The problem with the portfolio is many. For one, I am an assignment behind, meaning to start with I need to write another five page fiction story pronto. Then, two of my poems and two of my prose writings need major revision so that I can include new and improved versions that reflect enough thought, effort, and craft to earn me a good grade for this which weighs at 30% of my grade. This is going to take time and thought that I don't feel like I have.

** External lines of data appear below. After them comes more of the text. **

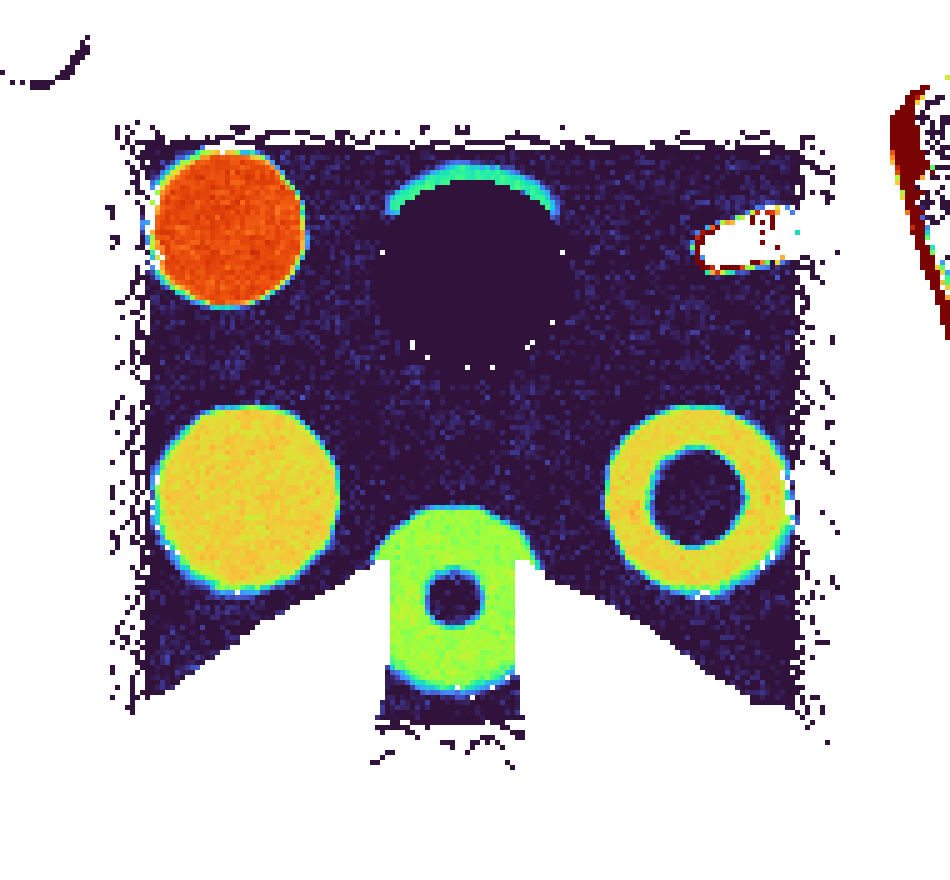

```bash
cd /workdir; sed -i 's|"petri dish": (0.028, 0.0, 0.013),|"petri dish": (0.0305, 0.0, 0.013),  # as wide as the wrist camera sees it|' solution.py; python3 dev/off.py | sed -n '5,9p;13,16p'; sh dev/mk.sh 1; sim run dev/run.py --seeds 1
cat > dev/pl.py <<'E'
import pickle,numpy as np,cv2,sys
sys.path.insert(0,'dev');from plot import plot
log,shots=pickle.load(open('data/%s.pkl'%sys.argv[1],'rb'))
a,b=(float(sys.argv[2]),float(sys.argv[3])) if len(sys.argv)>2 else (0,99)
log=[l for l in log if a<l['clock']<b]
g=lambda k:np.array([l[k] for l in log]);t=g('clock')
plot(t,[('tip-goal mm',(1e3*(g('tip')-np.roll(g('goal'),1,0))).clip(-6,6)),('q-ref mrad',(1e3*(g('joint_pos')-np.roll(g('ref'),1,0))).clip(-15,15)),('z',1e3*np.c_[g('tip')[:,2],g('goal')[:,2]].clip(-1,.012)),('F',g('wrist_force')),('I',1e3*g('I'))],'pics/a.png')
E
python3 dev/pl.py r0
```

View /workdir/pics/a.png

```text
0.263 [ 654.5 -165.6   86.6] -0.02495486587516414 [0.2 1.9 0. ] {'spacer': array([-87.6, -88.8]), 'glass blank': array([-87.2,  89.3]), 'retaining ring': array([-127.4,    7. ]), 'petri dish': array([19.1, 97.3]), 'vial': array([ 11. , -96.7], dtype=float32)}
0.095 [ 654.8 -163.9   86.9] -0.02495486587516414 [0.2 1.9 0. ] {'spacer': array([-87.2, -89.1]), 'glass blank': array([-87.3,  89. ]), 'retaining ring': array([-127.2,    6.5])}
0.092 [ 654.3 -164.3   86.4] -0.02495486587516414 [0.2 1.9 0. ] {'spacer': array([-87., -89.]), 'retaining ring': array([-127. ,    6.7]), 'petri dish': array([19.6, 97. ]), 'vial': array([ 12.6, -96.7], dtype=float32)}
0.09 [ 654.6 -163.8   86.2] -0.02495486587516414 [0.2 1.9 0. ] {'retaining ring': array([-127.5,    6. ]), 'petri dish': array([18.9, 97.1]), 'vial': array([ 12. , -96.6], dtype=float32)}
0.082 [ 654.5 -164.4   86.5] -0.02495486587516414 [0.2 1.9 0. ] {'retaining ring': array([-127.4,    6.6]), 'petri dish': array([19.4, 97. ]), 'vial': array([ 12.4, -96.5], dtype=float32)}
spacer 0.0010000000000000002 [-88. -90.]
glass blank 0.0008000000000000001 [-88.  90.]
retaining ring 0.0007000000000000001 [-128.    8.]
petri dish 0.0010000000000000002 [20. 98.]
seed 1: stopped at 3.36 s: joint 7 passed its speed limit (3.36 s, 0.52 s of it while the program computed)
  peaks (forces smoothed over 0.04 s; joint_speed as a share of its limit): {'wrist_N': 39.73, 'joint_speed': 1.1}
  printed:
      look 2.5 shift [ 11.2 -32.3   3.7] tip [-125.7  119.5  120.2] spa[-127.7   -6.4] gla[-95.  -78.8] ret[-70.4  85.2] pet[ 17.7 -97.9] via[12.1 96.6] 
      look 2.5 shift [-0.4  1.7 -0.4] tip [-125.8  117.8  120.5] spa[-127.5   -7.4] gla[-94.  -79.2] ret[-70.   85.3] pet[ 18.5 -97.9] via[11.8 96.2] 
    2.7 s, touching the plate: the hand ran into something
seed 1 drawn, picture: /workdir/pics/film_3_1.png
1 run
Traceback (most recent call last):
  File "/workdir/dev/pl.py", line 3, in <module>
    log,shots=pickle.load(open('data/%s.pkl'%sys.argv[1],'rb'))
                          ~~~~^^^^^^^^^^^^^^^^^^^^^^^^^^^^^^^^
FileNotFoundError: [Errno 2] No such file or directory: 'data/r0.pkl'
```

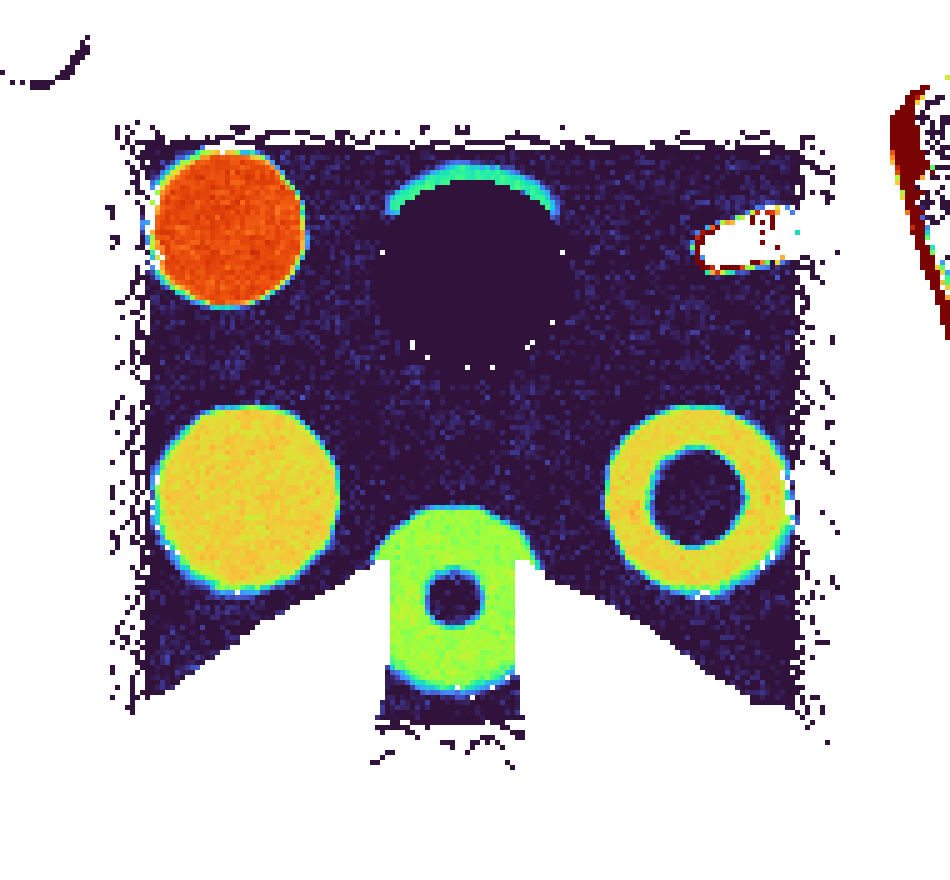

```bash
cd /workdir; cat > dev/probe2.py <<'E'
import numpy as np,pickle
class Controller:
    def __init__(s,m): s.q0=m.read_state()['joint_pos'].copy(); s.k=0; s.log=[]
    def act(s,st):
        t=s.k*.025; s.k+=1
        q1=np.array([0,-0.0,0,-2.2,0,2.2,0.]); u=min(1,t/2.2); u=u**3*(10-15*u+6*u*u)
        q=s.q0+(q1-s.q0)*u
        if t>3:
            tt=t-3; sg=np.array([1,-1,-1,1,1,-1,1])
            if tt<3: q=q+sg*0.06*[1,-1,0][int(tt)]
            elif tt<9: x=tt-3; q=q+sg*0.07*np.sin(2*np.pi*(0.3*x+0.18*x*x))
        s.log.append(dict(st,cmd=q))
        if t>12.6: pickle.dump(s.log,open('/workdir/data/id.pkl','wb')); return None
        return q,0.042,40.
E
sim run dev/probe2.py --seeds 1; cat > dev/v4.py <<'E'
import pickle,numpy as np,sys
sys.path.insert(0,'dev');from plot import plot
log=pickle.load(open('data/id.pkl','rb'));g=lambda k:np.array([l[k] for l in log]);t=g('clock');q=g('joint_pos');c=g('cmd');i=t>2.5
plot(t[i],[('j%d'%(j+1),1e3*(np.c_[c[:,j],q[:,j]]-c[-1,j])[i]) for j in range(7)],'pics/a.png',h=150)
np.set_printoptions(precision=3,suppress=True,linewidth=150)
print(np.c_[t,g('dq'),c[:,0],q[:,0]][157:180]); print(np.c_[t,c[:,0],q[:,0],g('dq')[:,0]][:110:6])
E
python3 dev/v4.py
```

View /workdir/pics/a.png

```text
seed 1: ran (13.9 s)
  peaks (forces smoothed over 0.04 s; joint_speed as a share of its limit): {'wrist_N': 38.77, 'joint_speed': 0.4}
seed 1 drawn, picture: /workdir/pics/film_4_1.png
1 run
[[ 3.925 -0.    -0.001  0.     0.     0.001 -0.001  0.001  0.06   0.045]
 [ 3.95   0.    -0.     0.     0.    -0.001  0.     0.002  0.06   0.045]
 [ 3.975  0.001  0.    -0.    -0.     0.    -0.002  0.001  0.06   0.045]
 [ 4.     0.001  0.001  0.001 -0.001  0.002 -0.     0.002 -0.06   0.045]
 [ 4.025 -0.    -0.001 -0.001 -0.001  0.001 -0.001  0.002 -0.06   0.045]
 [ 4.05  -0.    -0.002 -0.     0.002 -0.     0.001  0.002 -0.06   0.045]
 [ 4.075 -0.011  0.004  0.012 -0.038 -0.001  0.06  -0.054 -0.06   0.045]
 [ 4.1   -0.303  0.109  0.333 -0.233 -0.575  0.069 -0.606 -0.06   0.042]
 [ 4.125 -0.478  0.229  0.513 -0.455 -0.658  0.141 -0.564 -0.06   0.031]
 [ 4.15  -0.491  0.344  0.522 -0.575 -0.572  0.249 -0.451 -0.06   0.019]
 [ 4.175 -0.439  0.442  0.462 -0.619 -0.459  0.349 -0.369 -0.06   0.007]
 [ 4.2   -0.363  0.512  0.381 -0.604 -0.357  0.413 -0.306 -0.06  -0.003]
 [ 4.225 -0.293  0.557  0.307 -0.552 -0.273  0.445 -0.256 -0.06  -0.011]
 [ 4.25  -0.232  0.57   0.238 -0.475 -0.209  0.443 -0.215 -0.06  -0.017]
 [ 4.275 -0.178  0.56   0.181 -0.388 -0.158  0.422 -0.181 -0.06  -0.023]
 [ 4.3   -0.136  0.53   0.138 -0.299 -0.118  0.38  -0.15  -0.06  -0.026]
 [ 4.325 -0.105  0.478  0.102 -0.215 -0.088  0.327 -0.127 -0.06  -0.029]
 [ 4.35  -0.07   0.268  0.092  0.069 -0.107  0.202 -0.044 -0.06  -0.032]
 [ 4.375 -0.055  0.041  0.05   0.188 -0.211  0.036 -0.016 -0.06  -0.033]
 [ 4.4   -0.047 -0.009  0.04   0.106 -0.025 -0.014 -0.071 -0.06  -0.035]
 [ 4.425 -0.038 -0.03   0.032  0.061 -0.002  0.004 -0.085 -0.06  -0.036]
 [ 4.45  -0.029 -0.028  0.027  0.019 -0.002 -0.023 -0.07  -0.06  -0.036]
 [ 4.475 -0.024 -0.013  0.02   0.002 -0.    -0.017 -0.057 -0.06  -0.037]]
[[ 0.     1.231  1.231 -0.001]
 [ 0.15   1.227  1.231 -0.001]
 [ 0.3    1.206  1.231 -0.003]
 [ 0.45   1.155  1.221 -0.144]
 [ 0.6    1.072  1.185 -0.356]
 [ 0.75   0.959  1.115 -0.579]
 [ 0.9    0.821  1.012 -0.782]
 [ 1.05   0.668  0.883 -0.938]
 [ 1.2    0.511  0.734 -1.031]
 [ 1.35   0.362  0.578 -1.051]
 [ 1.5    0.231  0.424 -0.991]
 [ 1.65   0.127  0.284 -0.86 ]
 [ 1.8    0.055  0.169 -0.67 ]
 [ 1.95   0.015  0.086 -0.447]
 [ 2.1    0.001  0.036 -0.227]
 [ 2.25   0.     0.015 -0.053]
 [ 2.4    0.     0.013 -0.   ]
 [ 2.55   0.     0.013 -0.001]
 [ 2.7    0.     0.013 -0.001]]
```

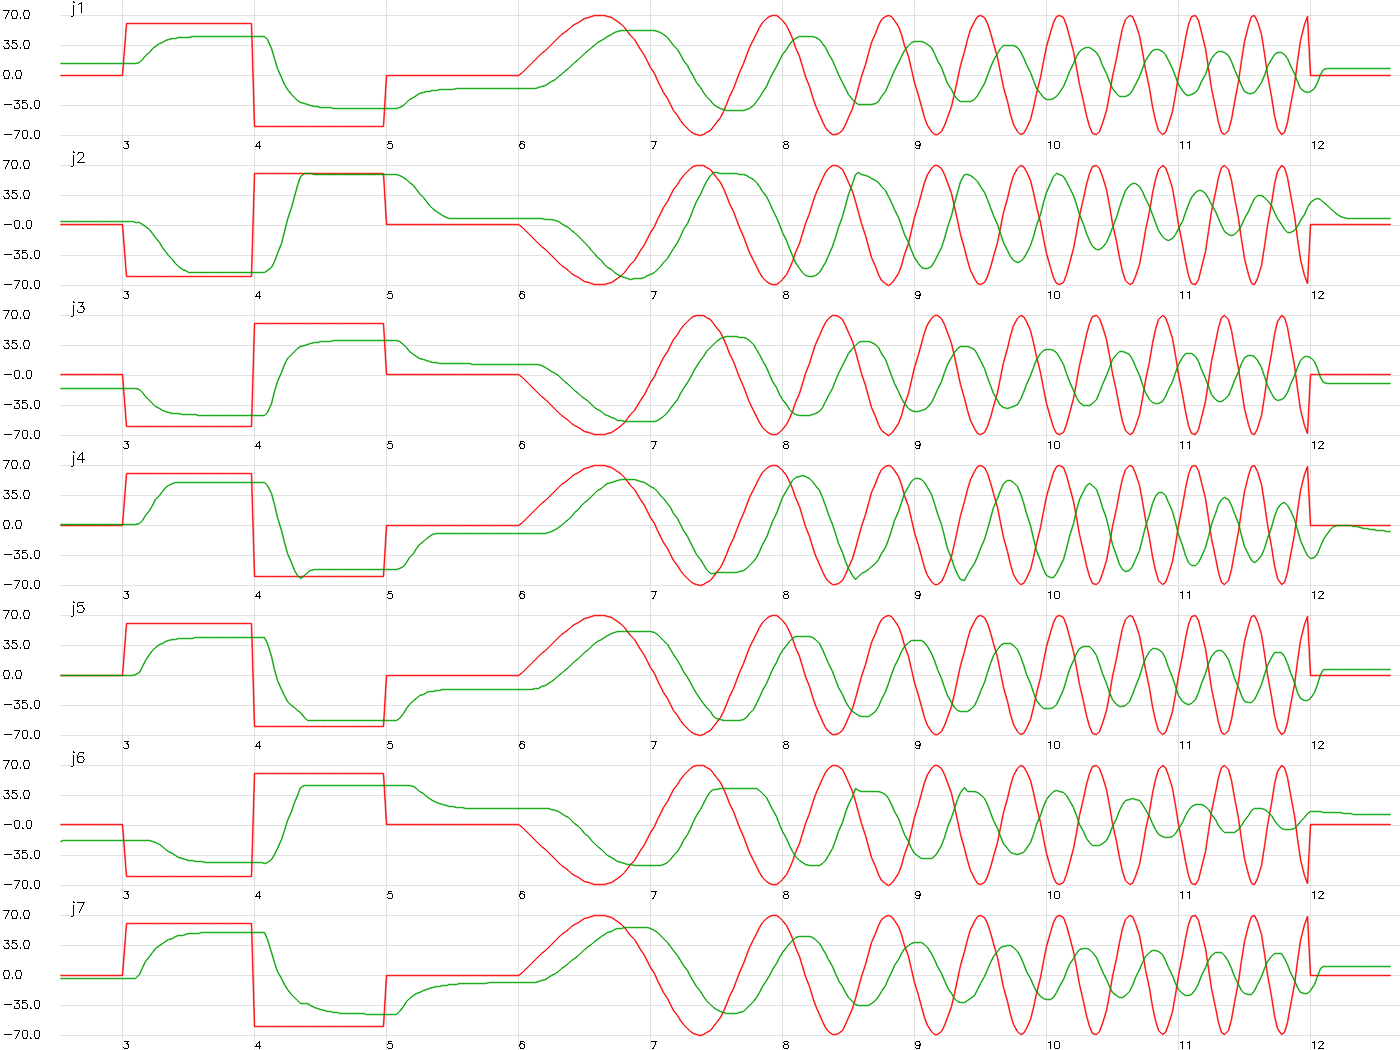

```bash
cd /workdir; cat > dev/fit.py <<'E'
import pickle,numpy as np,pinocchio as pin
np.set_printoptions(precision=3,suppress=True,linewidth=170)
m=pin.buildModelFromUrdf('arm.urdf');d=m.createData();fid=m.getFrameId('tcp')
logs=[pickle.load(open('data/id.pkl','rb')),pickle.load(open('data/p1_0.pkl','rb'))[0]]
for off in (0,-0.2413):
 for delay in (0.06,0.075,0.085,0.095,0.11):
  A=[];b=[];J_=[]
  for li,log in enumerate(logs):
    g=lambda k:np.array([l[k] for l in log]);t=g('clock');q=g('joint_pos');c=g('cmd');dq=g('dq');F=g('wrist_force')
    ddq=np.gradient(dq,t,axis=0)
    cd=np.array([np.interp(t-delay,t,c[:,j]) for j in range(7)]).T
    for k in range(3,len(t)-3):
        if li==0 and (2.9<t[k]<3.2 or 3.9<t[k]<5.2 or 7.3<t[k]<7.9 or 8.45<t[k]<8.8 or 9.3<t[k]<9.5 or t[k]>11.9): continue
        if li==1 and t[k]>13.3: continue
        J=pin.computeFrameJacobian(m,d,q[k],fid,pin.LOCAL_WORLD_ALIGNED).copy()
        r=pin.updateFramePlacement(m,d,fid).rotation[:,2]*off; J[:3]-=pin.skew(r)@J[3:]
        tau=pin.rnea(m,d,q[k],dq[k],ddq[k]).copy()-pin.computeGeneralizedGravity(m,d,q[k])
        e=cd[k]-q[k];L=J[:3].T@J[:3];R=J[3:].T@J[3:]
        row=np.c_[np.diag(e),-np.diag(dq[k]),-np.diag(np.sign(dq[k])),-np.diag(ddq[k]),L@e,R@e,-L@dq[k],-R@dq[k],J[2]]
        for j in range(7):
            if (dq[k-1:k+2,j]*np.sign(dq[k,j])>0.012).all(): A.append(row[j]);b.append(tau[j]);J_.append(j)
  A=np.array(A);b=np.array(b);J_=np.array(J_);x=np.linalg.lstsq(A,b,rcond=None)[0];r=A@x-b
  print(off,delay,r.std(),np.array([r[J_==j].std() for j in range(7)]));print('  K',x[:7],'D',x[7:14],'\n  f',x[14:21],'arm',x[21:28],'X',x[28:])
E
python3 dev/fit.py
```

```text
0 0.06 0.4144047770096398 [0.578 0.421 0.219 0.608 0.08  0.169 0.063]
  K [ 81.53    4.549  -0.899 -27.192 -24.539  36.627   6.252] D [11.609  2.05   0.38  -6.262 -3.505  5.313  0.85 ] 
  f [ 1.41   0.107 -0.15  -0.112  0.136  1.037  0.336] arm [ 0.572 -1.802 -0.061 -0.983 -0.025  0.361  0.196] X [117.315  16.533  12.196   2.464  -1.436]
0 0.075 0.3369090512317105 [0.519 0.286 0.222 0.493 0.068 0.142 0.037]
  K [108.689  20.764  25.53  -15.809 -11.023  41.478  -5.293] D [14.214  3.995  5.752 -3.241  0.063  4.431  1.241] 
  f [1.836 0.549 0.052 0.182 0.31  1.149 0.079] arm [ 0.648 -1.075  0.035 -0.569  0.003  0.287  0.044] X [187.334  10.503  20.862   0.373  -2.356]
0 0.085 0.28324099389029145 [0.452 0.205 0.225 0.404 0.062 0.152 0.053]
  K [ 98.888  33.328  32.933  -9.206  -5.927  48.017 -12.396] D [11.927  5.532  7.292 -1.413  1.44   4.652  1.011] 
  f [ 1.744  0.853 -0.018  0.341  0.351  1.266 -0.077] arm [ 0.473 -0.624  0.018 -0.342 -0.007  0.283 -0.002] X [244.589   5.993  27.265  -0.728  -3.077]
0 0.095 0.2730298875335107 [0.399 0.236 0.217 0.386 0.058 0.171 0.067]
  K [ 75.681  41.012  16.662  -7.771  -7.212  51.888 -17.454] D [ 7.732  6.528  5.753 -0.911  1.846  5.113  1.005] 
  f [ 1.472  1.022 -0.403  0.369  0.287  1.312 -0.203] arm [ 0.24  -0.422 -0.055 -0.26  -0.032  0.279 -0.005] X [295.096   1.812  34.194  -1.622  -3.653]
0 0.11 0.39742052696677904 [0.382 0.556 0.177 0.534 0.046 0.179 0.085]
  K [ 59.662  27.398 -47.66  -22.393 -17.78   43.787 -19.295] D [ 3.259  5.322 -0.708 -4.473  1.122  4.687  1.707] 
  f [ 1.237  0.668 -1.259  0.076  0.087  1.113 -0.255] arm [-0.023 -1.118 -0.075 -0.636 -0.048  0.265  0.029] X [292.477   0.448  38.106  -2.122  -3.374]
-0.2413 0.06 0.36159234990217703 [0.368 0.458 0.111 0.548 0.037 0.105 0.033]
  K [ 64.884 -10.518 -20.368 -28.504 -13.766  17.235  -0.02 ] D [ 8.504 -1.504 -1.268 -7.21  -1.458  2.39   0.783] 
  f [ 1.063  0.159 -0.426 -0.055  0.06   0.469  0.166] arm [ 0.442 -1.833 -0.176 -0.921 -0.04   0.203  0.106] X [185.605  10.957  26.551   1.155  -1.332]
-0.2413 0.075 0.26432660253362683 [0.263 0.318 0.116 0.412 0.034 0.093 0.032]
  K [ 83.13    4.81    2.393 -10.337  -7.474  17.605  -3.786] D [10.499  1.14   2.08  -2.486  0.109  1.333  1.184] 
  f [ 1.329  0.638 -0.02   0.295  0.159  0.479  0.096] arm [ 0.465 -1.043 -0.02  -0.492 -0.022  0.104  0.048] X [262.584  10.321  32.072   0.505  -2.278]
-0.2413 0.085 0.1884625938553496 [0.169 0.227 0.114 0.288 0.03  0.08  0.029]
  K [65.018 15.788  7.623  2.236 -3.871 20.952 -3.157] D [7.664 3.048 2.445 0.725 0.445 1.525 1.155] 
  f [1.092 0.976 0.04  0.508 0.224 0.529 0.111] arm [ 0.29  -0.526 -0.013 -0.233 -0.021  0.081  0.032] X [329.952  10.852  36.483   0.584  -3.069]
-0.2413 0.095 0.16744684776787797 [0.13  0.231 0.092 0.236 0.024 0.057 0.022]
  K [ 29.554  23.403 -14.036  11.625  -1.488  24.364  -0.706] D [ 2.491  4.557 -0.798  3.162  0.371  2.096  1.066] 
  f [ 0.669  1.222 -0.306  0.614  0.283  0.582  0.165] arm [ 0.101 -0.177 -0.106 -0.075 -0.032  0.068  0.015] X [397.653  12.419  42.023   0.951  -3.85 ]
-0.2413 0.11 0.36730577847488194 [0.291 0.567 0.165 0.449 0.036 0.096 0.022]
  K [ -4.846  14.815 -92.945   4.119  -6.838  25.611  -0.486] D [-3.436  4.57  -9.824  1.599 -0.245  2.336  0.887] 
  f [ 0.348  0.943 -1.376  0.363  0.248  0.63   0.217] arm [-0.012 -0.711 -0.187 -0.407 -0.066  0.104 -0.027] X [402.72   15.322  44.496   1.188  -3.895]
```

If you'd like to help, please contact me. I would like as much feedback as I can get on my poems and stories so that I have ideas for revision. I would greatly appreciate any feedback you can give, and I do mean you, whoever is reading this, please, please consider helping. Leave a comment or email me.
mandybri @ mac.com

Finally I have some things for my senior seminar class to wrap up, including a massive project that is overdue. That's a priority. Focusing on my writing is a priority. Getting in touch with my attorney about the kids' situation is a priority. Cleaning my house is a priority; tomorrow--a day off, finally!--the kids and I are putting up our tree, doing crafts, and spending a nice holiday day together. But pn my day off I have to be dressed professionally, resume in hand, to do a videotaped and analyzed mock interview for class at 9am. I have a meeting to attend and the newspaper to proofread after that, plus I really need to run to the store. I've been out of bread for weeks and I scarcely eat outside of leftovers at work. Also, a friend is coming over Saturday night. I really need to clean. But like today, I got up, did schoolwork, ran to school, ran to the bank (they don't like it when your account reaches zero), ran home, and now I've got to run to work. I won't make it home until 9pm and I'll be tired.

I just reminded myself, though, that I've been through this before. Many times before. And yes, it seems impossible and it feels stressful, but I always manage, don't I? I always accomplish it in the end. So I'm going to do my best to keep my fretting to a minimum. It's a particularly lovely holiday season for me. I'm not sure why, but it feels happy and peaceful and all the things it should. When I'm at work with where the Christmas trees are up and tChristmas music is piped throughout the building, I'm doing my part to assist the elderly and I feel good. I need to focus on helping others, pretty snow and other blessings and trust that I can manage school, work, home, and family. Because I can.

2 Comments

Dear Mandy,
I am very glad that things continue to work out for you. You are taking on a lot of projects and/or duties at the same time. However, having once decided to achieve a certain task, achieve it at all costs of tedium and distaste. The gain in self-confidence of having accomplished a tiresome labor is immense.
I am an old, retired, nut case. If you would like, I would be honored to review your works.
Once again, it is great that things are moving up for you. Not by dumb luck, but by your own personal strength.
Very Sincrely and Respectfully Yours,
- Chuck

Such a tizzy. Good work on the paper! Better get some good coffee and an extra quart of lamp oil, as you will have to burn up as much of it as you can to do evertything. You have some good pieces you can pull from your blog. I remember "Alcohol" to be stellar and insightful, beyond your years. It is your work, so pull it into the portfolio, quick, Let me know what to do to help if I can. I am back in Western Kentucky. Probably for Christmas and January. But if it starts to snow here I will get a blow dryer and make it all go away.